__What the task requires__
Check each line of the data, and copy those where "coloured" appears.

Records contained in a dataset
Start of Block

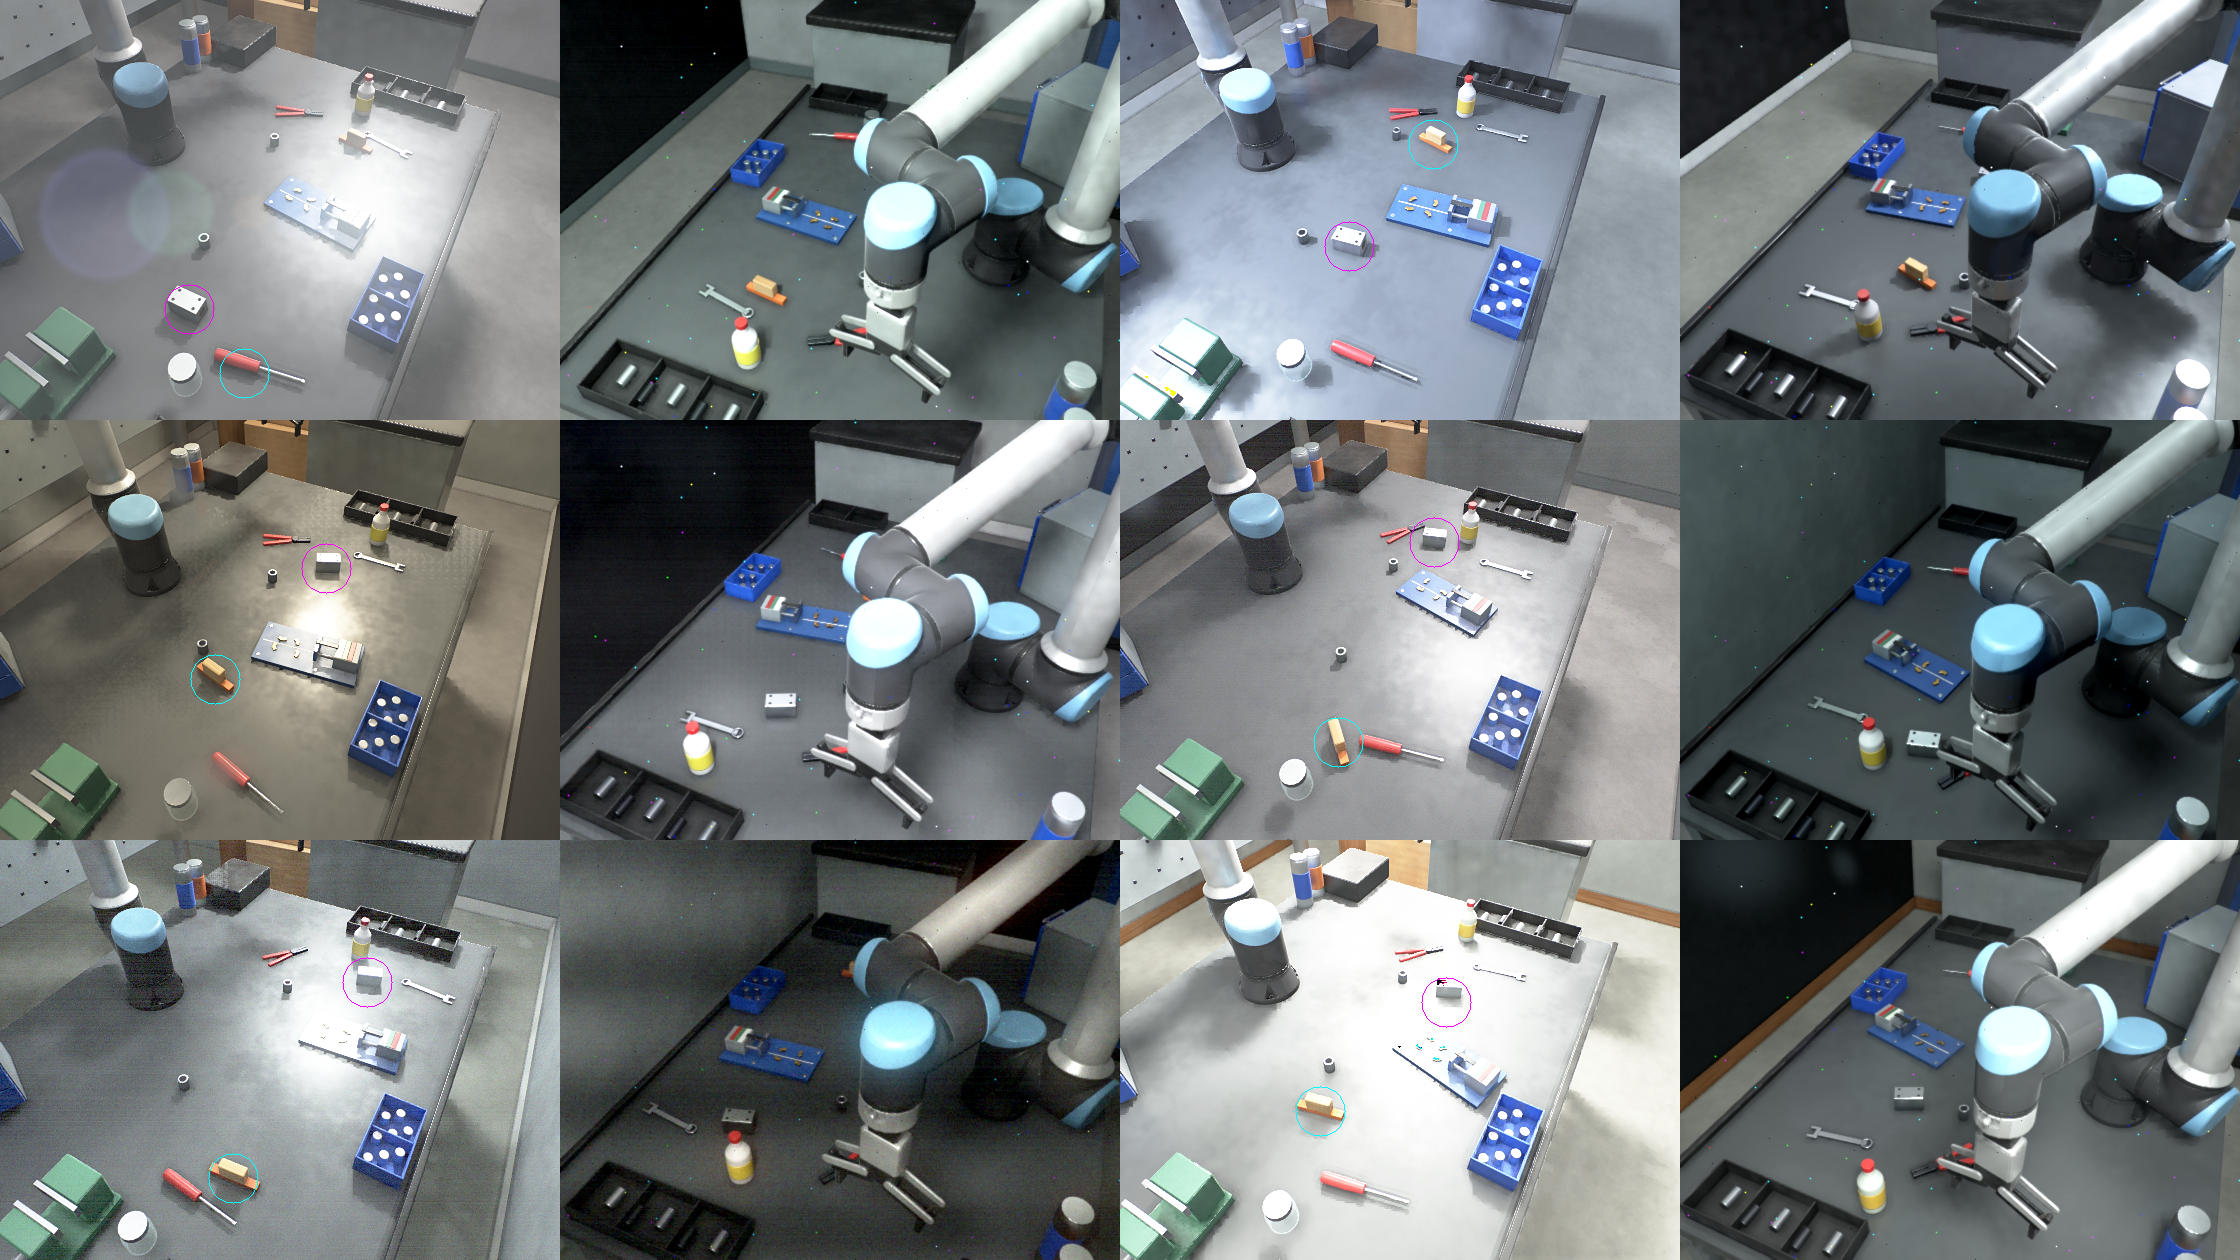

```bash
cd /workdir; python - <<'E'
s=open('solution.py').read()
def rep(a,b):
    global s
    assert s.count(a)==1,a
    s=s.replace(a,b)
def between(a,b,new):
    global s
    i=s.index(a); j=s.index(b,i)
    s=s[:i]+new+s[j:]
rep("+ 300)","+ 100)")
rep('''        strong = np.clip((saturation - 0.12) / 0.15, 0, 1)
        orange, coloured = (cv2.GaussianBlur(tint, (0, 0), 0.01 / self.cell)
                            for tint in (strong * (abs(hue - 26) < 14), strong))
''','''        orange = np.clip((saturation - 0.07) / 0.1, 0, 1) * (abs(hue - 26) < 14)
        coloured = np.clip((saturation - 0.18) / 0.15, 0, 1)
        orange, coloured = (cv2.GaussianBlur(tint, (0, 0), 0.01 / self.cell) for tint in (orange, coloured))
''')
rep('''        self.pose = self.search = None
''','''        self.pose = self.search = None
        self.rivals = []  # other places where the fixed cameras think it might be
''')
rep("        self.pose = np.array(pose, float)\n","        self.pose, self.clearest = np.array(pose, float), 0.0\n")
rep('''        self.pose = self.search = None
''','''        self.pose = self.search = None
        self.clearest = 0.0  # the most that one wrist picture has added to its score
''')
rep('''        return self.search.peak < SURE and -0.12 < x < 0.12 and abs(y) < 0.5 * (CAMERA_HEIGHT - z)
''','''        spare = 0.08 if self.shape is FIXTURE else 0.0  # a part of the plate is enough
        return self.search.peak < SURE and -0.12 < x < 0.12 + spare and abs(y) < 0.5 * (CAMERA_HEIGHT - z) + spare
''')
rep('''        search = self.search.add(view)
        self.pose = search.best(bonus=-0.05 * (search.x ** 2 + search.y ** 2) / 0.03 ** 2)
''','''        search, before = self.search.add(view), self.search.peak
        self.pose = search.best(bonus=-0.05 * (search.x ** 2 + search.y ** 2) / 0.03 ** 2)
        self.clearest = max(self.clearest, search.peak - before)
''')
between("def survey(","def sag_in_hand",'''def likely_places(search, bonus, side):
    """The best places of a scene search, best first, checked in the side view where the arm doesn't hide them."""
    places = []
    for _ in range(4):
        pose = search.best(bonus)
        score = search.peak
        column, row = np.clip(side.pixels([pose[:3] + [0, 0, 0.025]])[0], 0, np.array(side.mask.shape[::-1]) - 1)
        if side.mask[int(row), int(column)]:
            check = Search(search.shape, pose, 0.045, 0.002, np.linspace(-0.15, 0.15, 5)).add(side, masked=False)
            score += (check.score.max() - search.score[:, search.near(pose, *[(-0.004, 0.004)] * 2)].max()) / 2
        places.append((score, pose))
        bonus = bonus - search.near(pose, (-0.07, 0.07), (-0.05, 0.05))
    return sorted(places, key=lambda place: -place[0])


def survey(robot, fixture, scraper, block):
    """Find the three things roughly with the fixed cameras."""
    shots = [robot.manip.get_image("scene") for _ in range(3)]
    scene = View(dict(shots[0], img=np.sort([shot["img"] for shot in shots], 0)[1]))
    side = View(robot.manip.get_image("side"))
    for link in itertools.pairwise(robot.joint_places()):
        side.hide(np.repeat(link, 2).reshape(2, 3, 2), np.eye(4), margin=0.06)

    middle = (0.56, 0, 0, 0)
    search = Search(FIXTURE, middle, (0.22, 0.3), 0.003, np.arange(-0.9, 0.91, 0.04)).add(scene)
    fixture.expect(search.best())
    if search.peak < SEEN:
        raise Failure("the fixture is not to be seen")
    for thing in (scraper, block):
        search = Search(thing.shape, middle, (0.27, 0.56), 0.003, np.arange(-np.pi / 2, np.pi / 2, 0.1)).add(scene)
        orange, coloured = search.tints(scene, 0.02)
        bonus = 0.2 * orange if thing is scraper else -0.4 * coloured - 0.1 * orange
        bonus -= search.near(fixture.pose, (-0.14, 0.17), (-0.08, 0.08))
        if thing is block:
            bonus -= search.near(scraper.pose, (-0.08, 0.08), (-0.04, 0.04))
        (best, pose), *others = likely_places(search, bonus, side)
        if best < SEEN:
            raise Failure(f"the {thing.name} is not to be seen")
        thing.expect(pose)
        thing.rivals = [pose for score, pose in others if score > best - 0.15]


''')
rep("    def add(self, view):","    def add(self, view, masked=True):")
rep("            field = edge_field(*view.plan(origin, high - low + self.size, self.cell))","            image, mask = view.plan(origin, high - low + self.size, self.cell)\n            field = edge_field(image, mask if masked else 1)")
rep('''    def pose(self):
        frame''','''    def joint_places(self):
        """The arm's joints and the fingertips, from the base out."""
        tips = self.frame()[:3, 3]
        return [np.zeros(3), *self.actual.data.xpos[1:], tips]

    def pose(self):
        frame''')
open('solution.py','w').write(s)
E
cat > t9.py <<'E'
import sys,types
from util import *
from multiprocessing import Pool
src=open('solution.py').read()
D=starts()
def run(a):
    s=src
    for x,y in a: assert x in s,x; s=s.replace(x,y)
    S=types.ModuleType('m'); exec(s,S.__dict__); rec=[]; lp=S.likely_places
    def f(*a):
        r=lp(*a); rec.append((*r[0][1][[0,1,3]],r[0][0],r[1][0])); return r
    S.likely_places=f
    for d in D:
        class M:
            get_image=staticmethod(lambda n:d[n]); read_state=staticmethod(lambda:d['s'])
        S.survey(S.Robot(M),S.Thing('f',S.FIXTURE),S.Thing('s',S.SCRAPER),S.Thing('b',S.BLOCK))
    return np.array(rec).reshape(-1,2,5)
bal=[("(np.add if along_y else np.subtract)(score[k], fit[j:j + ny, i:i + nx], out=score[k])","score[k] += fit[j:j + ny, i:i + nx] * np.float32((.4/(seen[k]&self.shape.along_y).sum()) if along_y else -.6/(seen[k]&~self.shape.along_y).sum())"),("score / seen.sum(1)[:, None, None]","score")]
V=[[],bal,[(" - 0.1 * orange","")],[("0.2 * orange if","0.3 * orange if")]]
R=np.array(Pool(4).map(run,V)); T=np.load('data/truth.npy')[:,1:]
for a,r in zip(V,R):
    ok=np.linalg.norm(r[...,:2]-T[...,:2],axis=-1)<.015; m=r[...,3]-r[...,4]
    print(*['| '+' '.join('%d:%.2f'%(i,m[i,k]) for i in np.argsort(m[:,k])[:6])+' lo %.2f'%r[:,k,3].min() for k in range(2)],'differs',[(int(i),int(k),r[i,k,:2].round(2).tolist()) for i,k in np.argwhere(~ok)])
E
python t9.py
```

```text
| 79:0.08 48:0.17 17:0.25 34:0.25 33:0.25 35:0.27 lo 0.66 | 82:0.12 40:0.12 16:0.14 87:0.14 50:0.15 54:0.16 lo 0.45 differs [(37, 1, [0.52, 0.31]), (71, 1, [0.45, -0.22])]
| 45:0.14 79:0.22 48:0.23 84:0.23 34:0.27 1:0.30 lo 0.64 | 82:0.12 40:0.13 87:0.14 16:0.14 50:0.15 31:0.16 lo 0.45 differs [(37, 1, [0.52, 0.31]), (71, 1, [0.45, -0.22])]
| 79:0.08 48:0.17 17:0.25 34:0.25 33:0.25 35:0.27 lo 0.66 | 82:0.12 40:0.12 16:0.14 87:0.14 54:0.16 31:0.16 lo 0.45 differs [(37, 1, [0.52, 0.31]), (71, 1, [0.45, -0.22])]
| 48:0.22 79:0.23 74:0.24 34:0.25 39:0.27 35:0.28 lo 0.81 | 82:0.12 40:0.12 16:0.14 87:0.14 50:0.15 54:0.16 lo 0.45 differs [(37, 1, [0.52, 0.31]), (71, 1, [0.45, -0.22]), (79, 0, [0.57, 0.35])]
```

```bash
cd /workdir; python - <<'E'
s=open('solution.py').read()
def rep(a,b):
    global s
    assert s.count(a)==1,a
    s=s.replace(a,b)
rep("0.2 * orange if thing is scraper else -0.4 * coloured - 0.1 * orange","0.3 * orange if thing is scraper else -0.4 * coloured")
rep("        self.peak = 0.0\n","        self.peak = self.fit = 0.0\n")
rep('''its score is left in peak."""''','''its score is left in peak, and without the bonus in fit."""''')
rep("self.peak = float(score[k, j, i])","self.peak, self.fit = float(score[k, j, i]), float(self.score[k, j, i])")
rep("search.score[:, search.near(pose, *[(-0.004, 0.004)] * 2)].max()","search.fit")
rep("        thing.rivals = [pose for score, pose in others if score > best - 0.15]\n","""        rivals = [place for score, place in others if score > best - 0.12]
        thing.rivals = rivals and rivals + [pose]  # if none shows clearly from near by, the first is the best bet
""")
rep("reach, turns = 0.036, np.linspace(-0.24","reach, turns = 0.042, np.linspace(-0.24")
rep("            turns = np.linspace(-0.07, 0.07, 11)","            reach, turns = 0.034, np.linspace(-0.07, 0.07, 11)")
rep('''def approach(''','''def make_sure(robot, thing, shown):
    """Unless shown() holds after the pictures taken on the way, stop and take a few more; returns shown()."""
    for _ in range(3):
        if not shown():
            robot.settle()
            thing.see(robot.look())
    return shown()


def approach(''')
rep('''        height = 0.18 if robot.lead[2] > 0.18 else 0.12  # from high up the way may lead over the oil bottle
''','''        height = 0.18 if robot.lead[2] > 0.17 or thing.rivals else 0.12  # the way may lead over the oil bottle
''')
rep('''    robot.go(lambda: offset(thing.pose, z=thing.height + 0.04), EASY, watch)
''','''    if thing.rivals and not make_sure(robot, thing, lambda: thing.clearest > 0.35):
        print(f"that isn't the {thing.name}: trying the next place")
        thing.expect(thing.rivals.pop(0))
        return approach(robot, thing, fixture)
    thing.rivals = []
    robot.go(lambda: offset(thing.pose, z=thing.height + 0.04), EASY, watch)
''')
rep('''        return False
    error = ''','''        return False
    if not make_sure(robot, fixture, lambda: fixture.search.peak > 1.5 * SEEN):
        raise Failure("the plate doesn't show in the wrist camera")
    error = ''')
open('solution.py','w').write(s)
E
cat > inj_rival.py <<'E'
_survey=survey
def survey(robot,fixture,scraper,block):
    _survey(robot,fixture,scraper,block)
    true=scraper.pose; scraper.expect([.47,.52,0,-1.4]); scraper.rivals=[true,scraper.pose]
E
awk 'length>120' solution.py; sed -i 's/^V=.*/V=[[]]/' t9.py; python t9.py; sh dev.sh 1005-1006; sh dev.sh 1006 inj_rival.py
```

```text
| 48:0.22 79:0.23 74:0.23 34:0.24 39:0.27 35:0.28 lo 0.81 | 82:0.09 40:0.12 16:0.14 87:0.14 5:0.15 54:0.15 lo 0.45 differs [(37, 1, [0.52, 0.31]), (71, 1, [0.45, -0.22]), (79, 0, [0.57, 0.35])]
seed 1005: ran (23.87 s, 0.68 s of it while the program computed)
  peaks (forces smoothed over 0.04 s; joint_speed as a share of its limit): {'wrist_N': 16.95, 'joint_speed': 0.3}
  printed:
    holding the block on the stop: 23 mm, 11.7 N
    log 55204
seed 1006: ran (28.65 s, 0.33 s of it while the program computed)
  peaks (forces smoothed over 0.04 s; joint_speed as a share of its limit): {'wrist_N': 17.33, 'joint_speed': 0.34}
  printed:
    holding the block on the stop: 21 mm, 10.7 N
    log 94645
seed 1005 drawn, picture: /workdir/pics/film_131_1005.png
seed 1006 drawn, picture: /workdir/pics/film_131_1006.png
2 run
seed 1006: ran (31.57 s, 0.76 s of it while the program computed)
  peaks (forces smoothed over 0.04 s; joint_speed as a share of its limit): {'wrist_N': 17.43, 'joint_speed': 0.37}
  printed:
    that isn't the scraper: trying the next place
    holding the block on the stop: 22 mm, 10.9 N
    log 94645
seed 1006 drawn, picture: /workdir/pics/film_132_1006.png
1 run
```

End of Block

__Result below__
        orange, coloured = (cv2.GaussianBlur(tint, (0, 0), 0.01 / self.cell)
        coloured = np.clip((saturation - 0.18) / 0.15, 0, 1)
        orange, coloured = (cv2.GaussianBlur(tint, (0, 0), 0.01 / self.cell) for tint in (orange, coloured))
        orange, coloured = search.tints(scene, 0.02)
        bonus = 0.2 * orange if thing is scraper else -0.4 * coloured - 0.1 * orange
rep("0.2 * orange if thing is scraper else -0.4 * coloured - 0.1 * orange","0.3 * orange if thing is scraper else -0.4 * coloured")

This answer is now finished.